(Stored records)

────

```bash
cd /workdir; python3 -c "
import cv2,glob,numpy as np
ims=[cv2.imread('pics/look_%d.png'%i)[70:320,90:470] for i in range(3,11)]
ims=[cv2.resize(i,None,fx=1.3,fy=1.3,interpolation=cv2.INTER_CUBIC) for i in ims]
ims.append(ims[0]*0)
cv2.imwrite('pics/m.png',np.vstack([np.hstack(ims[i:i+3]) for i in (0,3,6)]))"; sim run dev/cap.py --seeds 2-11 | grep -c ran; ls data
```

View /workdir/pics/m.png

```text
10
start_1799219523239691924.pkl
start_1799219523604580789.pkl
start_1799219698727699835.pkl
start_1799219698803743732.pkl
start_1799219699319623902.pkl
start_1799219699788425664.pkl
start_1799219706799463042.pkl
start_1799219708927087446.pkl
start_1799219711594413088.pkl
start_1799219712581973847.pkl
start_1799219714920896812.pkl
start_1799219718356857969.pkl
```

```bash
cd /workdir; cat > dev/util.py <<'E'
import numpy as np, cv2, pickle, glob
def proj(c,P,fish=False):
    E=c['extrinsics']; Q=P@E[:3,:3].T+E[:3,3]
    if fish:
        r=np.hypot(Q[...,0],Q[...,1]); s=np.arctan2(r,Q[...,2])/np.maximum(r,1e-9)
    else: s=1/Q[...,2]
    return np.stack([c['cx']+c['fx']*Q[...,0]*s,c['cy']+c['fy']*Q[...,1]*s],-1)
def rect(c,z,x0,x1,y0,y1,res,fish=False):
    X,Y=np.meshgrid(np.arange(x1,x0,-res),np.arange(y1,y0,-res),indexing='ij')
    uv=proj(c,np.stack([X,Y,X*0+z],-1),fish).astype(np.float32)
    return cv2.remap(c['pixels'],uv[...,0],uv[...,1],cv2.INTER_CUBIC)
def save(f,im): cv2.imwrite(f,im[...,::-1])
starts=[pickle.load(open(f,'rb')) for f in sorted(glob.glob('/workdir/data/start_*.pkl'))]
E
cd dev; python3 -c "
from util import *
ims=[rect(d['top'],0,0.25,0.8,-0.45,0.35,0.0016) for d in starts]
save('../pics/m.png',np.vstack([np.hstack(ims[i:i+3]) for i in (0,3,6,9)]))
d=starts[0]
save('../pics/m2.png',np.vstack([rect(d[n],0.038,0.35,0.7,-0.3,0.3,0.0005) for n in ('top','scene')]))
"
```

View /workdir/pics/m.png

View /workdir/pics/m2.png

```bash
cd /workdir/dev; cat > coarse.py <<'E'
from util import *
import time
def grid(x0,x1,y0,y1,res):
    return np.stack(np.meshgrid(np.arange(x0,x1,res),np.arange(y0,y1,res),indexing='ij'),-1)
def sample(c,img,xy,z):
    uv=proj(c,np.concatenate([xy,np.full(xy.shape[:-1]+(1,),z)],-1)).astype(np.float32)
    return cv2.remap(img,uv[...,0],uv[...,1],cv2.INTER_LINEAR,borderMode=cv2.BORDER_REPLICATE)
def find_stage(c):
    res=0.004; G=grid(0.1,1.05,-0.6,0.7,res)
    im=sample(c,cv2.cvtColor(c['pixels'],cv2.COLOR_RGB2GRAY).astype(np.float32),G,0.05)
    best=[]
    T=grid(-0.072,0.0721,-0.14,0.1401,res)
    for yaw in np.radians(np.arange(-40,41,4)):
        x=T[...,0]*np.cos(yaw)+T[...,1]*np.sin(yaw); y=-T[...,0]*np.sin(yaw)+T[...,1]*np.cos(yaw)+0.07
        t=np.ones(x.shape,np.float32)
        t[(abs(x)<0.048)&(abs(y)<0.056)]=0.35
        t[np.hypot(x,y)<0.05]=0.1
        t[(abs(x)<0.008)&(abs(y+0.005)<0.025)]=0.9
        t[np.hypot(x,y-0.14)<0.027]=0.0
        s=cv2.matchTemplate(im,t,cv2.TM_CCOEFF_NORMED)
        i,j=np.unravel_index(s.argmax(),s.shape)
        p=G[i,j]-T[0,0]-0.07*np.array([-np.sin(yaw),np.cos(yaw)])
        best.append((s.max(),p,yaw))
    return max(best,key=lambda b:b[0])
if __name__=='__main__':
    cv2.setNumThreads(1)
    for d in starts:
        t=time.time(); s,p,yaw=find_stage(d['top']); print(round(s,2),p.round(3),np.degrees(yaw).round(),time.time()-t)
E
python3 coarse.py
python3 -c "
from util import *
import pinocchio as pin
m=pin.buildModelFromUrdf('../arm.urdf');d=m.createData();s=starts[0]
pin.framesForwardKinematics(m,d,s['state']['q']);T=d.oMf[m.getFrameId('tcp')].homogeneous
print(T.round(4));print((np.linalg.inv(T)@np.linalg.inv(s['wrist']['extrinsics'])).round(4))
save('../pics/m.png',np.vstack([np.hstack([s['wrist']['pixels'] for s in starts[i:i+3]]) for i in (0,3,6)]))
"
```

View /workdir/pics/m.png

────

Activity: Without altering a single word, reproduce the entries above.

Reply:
```bash
cd /workdir; python3 -c "
import cv2,glob,numpy as np
ims=[cv2.imread('pics/look_%d.png'%i)[70:320,90:470] for i in range(3,11)]
ims=[cv2.resize(i,None,fx=1.3,fy=1.3,interpolation=cv2.INTER_CUBIC) for i in ims]
ims.append(ims[0]*0)
cv2.imwrite('pics/m.png',np.vstack([np.hstack(ims[i:i+3]) for i in (0,3,6)]))"; sim run dev/cap.py --seeds 2-11 | grep -c ran; ls data
```

View /workdir/pics/m.png

```text
10
start_1799219523239691924.pkl
start_1799219523604580789.pkl
start_1799219698727699835.pkl
start_1799219698803743732.pkl
start_1799219699319623902.pkl
start_1799219699788425664.pkl
start_1799219706799463042.pkl
start_1799219708927087446.pkl
start_1799219711594413088.pkl
start_1799219712581973847.pkl
start_1799219714920896812.pkl
start_1799219718356857969.pkl
```

```bash
cd /workdir; cat > dev/util.py <<'E'
import numpy as np, cv2, pickle, glob
def proj(c,P,fish=False):
    E=c['extrinsics']; Q=P@E[:3,:3].T+E[:3,3]
    if fish:
        r=np.hypot(Q[...,0],Q[...,1]); s=np.arctan2(r,Q[...,2])/np.maximum(r,1e-9)
    else: s=1/Q[...,2]
    return np.stack([c['cx']+c['fx']*Q[...,0]*s,c['cy']+c['fy']*Q[...,1]*s],-1)
def rect(c,z,x0,x1,y0,y1,res,fish=False):
    X,Y=np.meshgrid(np.arange(x1,x0,-res),np.arange(y1,y0,-res),indexing='ij')
    uv=proj(c,np.stack([X,Y,X*0+z],-1),fish).astype(np.float32)
    return cv2.remap(c['pixels'],uv[...,0],uv[...,1],cv2.INTER_CUBIC)
def save(f,im): cv2.imwrite(f,im[...,::-1])
starts=[pickle.load(open(f,'rb')) for f in sorted(glob.glob('/workdir/data/start_*.pkl'))]
E
cd dev; python3 -c "
from util import *
ims=[rect(d['top'],0,0.25,0.8,-0.45,0.35,0.0016) for d in starts]
save('../pics/m.png',np.vstack([np.hstack(ims[i:i+3]) for i in (0,3,6,9)]))
d=starts[0]
save('../pics/m2.png',np.vstack([rect(d[n],0.038,0.35,0.7,-0.3,0.3,0.0005) for n in ('top','scene')]))
"
```

View /workdir/pics/m.png

View /workdir/pics/m2.png

```bash
cd /workdir/dev; cat > coarse.py <<'E'
from util import *
import time
def grid(x0,x1,y0,y1,res):
    return np.stack(np.meshgrid(np.arange(x0,x1,res),np.arange(y0,y1,res),indexing='ij'),-1)
def sample(c,img,xy,z):
    uv=proj(c,np.concatenate([xy,np.full(xy.shape[:-1]+(1,),z)],-1)).astype(np.float32)
    return cv2.remap(img,uv[...,0],uv[...,1],cv2.INTER_LINEAR,borderMode=cv2.BORDER_REPLICATE)
def find_stage(c):
    res=0.004; G=grid(0.1,1.05,-0.6,0.7,res)
    im=sample(c,cv2.cvtColor(c['pixels'],cv2.COLOR_RGB2GRAY).astype(np.float32),G,0.05)
    best=[]
    T=grid(-0.072,0.0721,-0.14,0.1401,res)
    for yaw in np.radians(np.arange(-40,41,4)):
        x=T[...,0]*np.cos(yaw)+T[...,1]*np.sin(yaw); y=-T[...,0]*np.sin(yaw)+T[...,1]*np.cos(yaw)+0.07
        t=np.ones(x.shape,np.float32)
        t[(abs(x)<0.048)&(abs(y)<0.056)]=0.35
        t[np.hypot(x,y)<0.05]=0.1
        t[(abs(x)<0.008)&(abs(y+0.005)<0.025)]=0.9
        t[np.hypot(x,y-0.14)<0.027]=0.0
        s=cv2.matchTemplate(im,t,cv2.TM_CCOEFF_NORMED)
        i,j=np.unravel_index(s.argmax(),s.shape)
        p=G[i,j]-T[0,0]-0.07*np.array([-np.sin(yaw),np.cos(yaw)])
        best.append((s.max(),p,yaw))
    return max(best,key=lambda b:b[0])
if __name__=='__main__':
    cv2.setNumThreads(1)
    for d in starts:
        t=time.time(); s,p,yaw=find_stage(d['top']); print(round(s,2),p.round(3),np.degrees(yaw).round(),time.time()-t)
E
python3 coarse.py
python3 -c "
from util import *
import pinocchio as pin
m=pin.buildModelFromUrdf('../arm.urdf');d=m.createData();s=starts[0]
pin.framesForwardKinematics(m,d,s['state']['q']);T=d.oMf[m.getFrameId('tcp')].homogeneous
print(T.round(4));print((np.linalg.inv(T)@np.linalg.inv(s['wrist']['extrinsics'])).round(4))
save('../pics/m.png',np.vstack([np.hstack([s['wrist']['pixels'] for s in starts[i:i+3]]) for i in (0,3,6)]))
"
```

View /workdir/pics/m.png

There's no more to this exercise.